Quel est le record de l’OPA la plus longue en France ? Avec un feuilleton à rebondissements, qui dure maintenant depuis 17 mois, l’offre publique d’achat (OPA) sur le Club Med est en passe de battre le record de durée établi  lors du rachat de la foncière Silic par sa concurrente Icade. Désorientés par des messages contradictoires, certains actionnaires individuels ont jeté l’éponge et vendu leurs titres en Bourse. Malgré des projets de surenchère, les déclarations des dirigeants brandissant la longueur et les aléas des recours ont pénalisé les épargnants qui auraient pu vendre leurs titres plus cher.

Une OPA extra-longue pour la bonne cause

En déclenchant un recours contre le feu vert de l’AMF à une OPA biaisée sur le Club Med, les activistes ont amélioré l’ordinaire des Gentils Actionnaires (G.A.)
La France n’est pas le pays des batailles boursières éclair. Les entreprises qui en font l’objet les critiquent. Il est vrai que ces combats sont harassants pour les cibles, inconfortables pour le management et surtout coûteux. L’OPA sur le Club Med aura, pour l’heure, fait les choux gras de six banques (Société Générale, Natixis et Crédit Agricole CIB, Rothschild, Lazard et Unicrédit) au moins, trois auditeurs experts indépendants (Accuracy, Associés en Finance et BMA) et un consultant en stratégie (Roland Berger), sans compter les agences de communication intervenues sur le dossier (dont DGM, Image 7, Havas Media…) et les avocats parmi lesquels Jean-Pierre Martel ou le cabinet Cleary Gottlieb. Une facture très lourde  dont une bonne part sera prise en charge par le Club Med, donc payé par les vainqueurs de l’OPA.

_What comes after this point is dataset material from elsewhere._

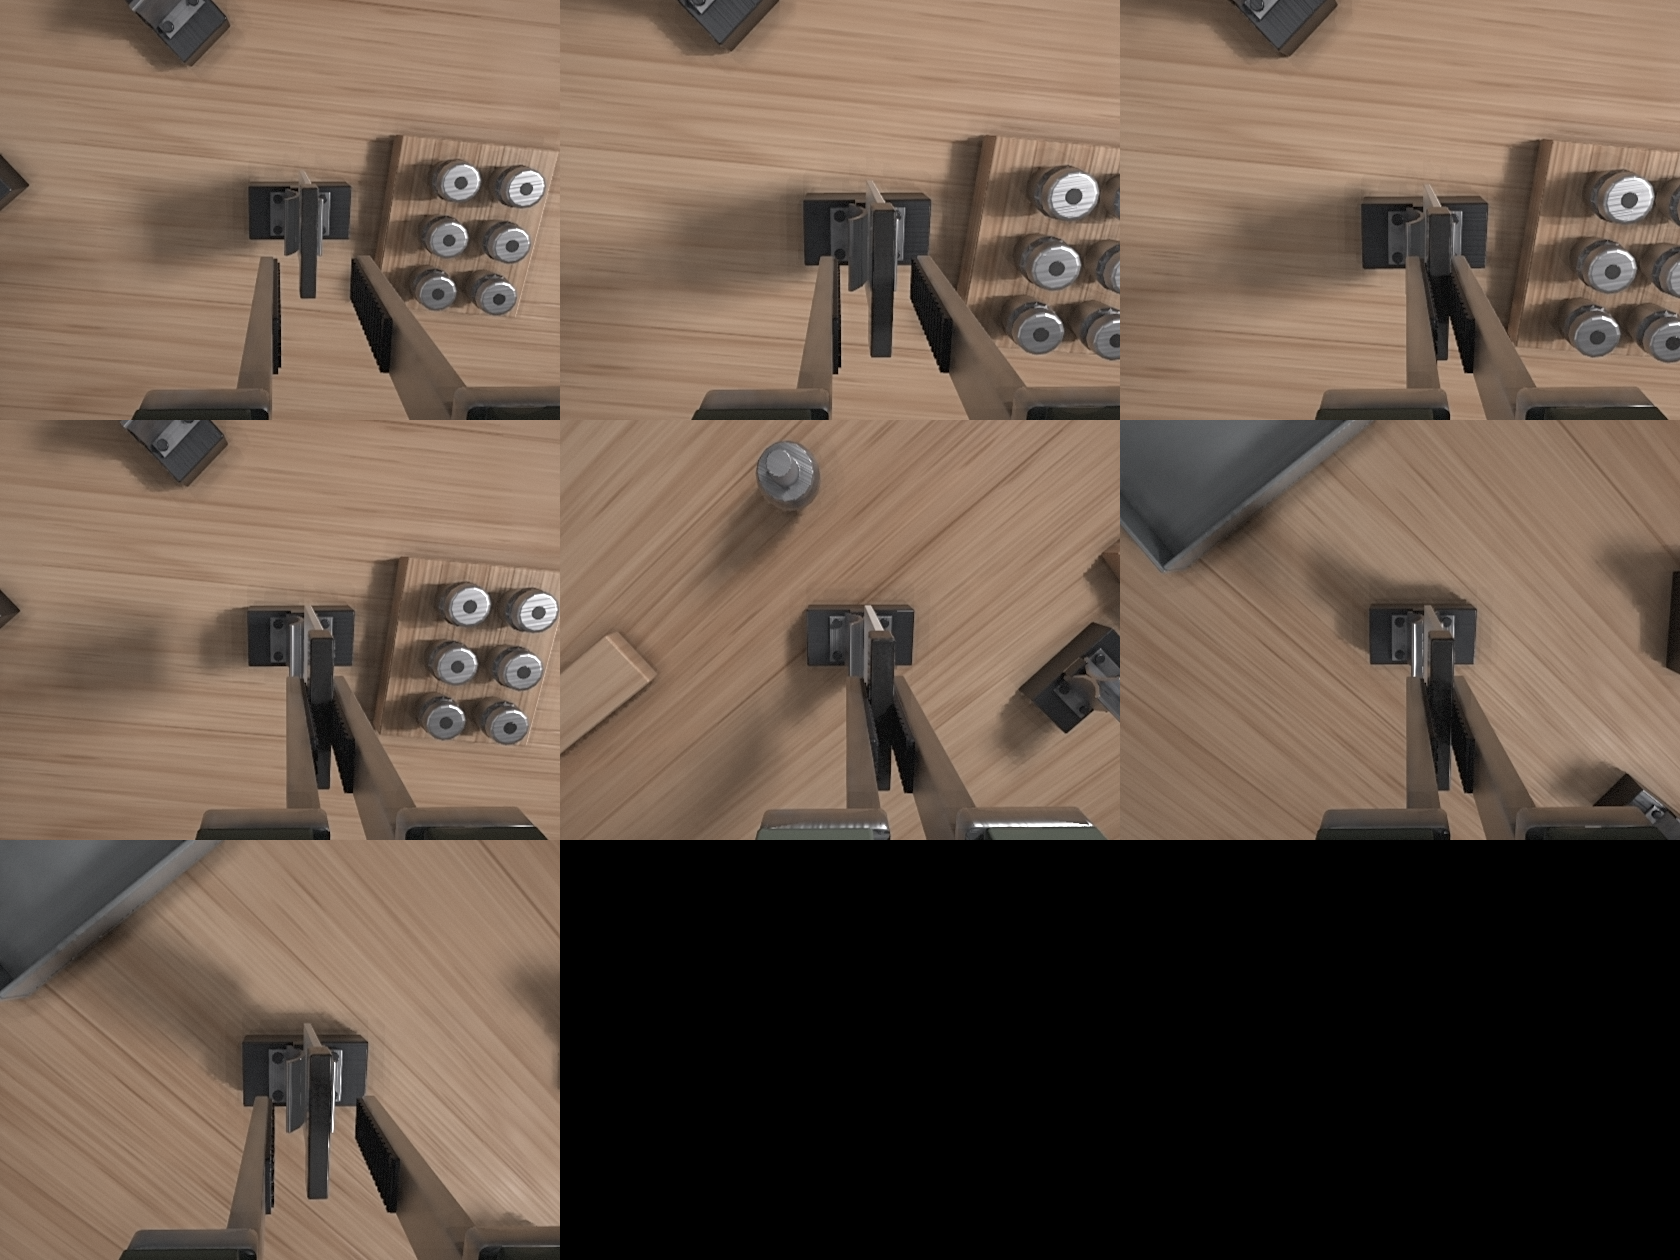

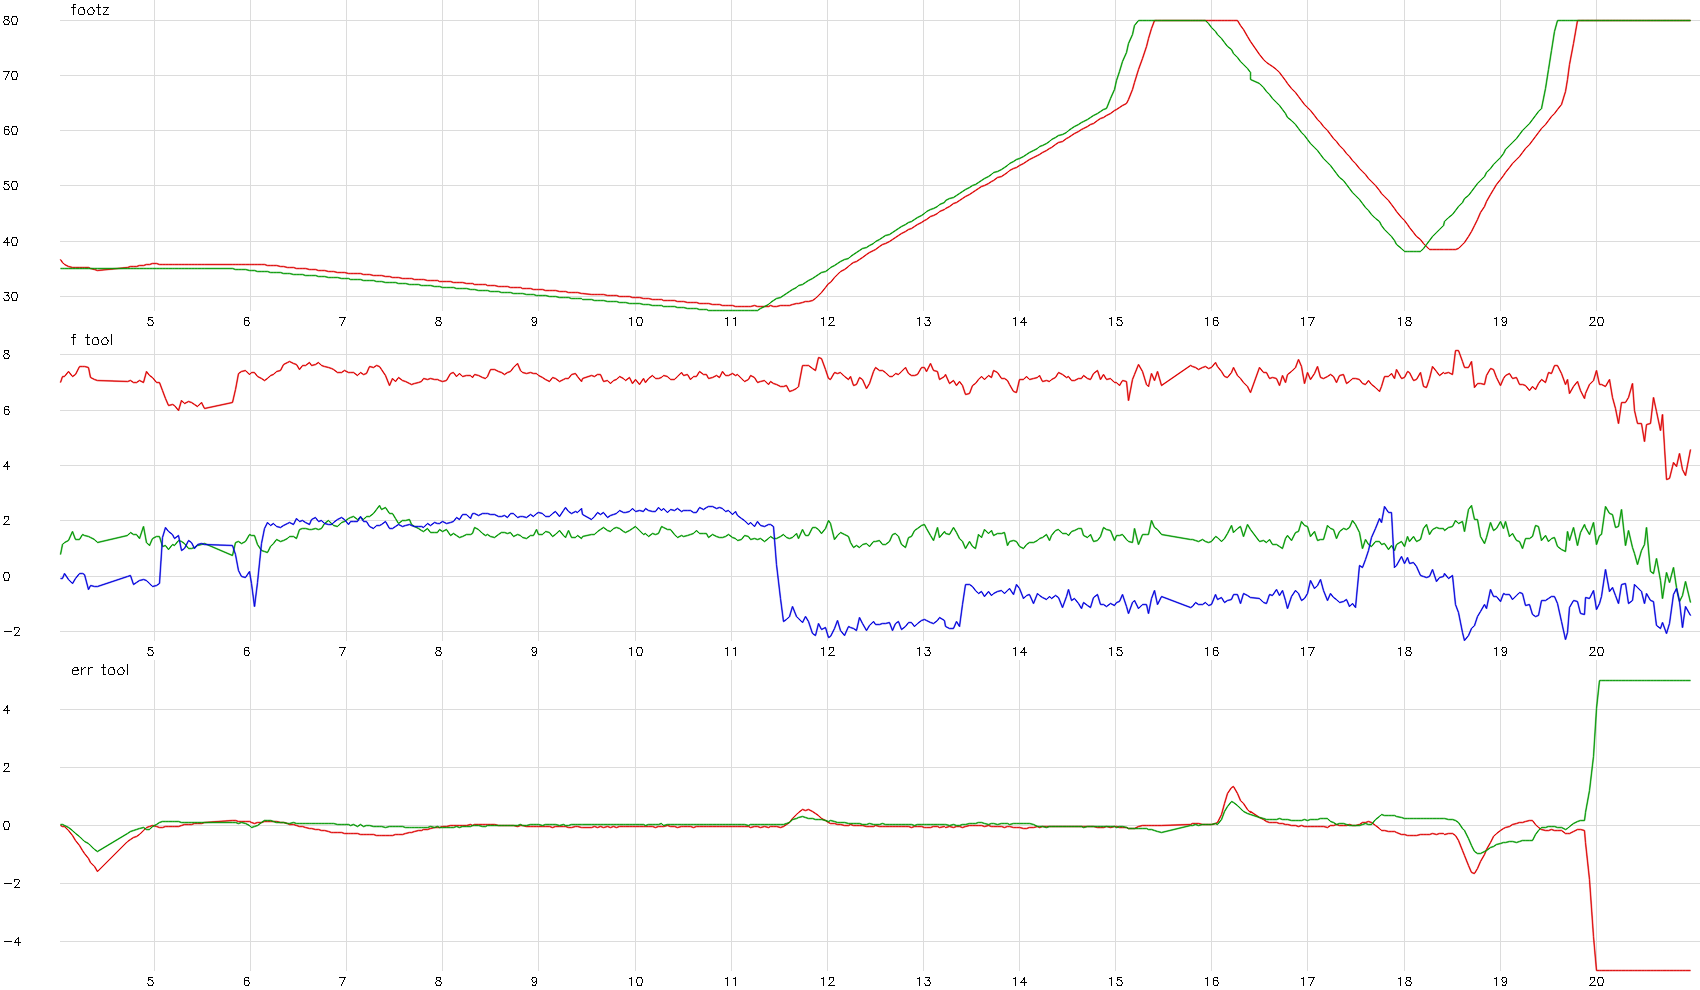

Mais cette fois, c’est pour la bonne cause, car ces contretemps ont une contrepartie positive : un prix d’offre qui décolle. Ce lundi 6 octobre 2014, le conseil d’administration et le comité d’entreprise du Club Med se sont prononcés sur la dernière surenchère du chinois Fosun sur le capital. Le prix d’OPA a été relevé trois fois. Il est passé de 17 euros par action en mai 2013 à 22 euros, pour la dernière offre connue le 5 octobre 2014. La kyrielle d’investisseurs institutionnels détenant chacun environ 5 % du capital, s’ils sont là depuis le début, gagneront 8 millions d’euros supplémentaires chacun grâce à ces surenchères. Un particulier détenant 200 actions du Club Med depuis le début de l’OPA empochera 1000 euros de plus (+29 %) par rapport à la première offre.

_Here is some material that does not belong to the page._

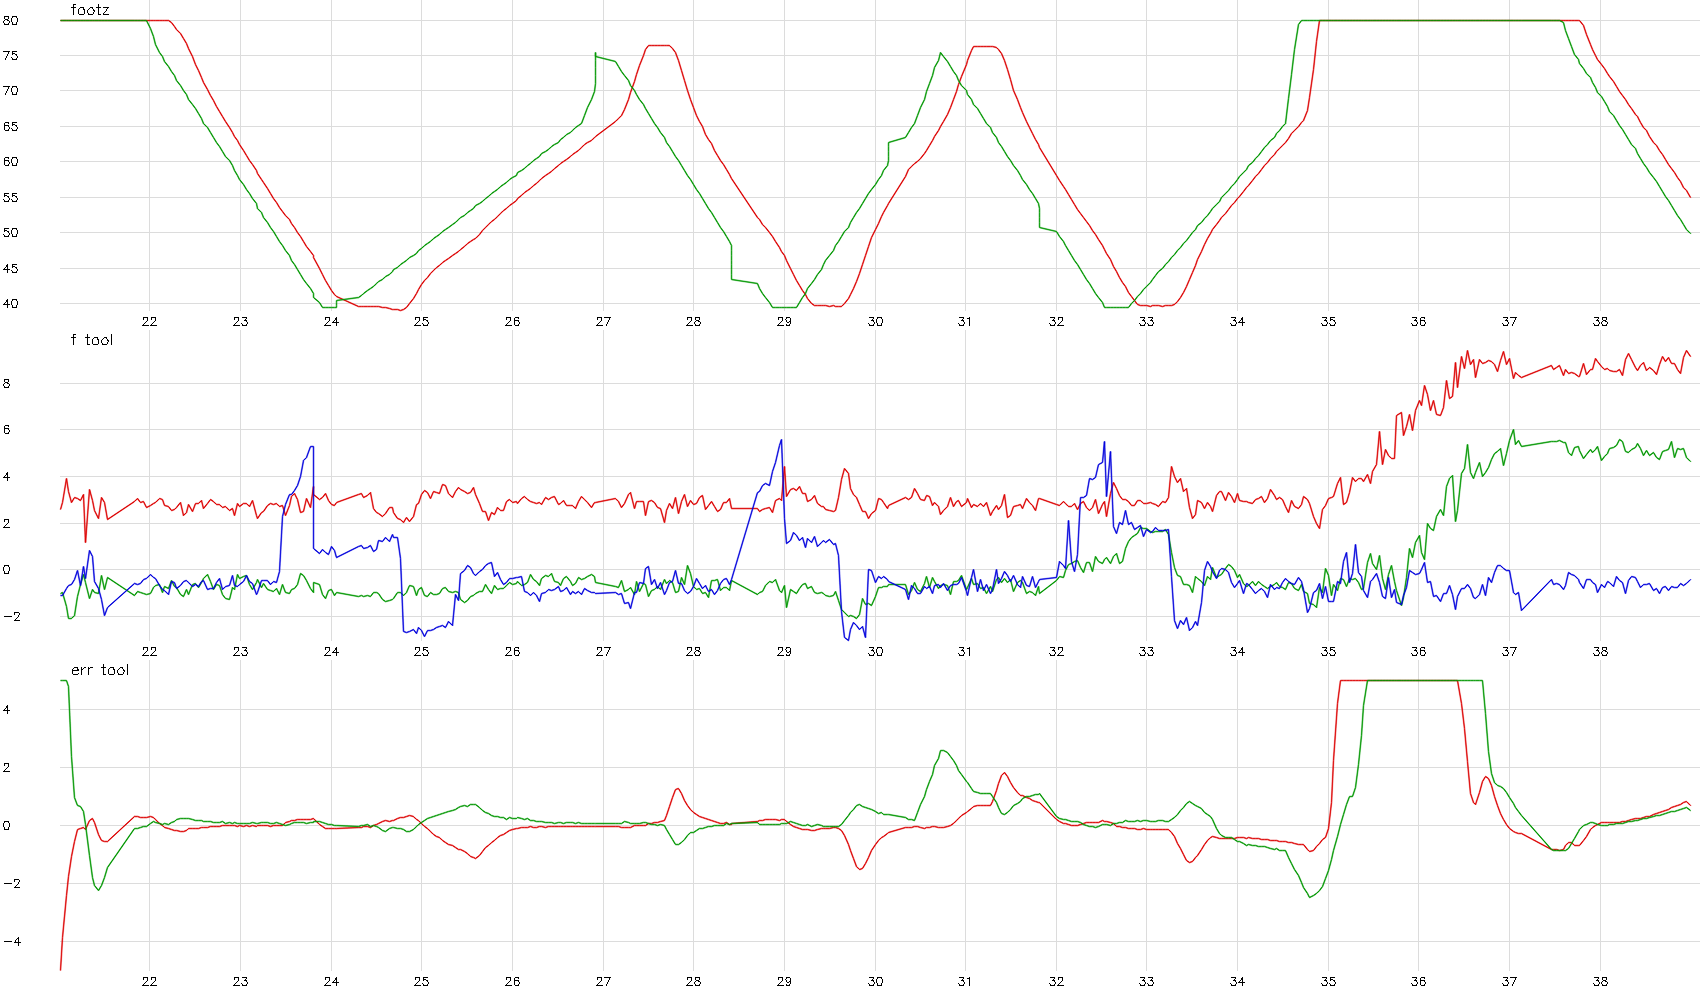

Selon le PDG, le recours devait être « très préjudiciable » aux actionnaires !

Dès le mois de juin 2013, l’Association de défense des actionnaires minoritaires (Adam), par la voix de Colette Neuville, et le fonds Charity Investment Asset Management (CIAM), ont déposé un recours contre le feu vert donné par l’AMF à l’OPA sur le Club Med qu’ils considéraient « au rabais ». Alors qu’elle essuyait de violentes critiques, l’intervention de ces activistes s’est pourtant révélée très salutaire pour les actionnaires du moins. L’allongement de la procédure n’est pas allée à l’encontre de l’intérêt des minoritaires, au contraire. Henri Giscard d’Estaing, le PDG de Club Med, qui était le premier, en juillet 2013, à affirmer qu’un recours entrainant un report de la clôture de l’offre, serait « très préjudiciable » aux actionnaires et à la société, leur doit sans doute des excuses.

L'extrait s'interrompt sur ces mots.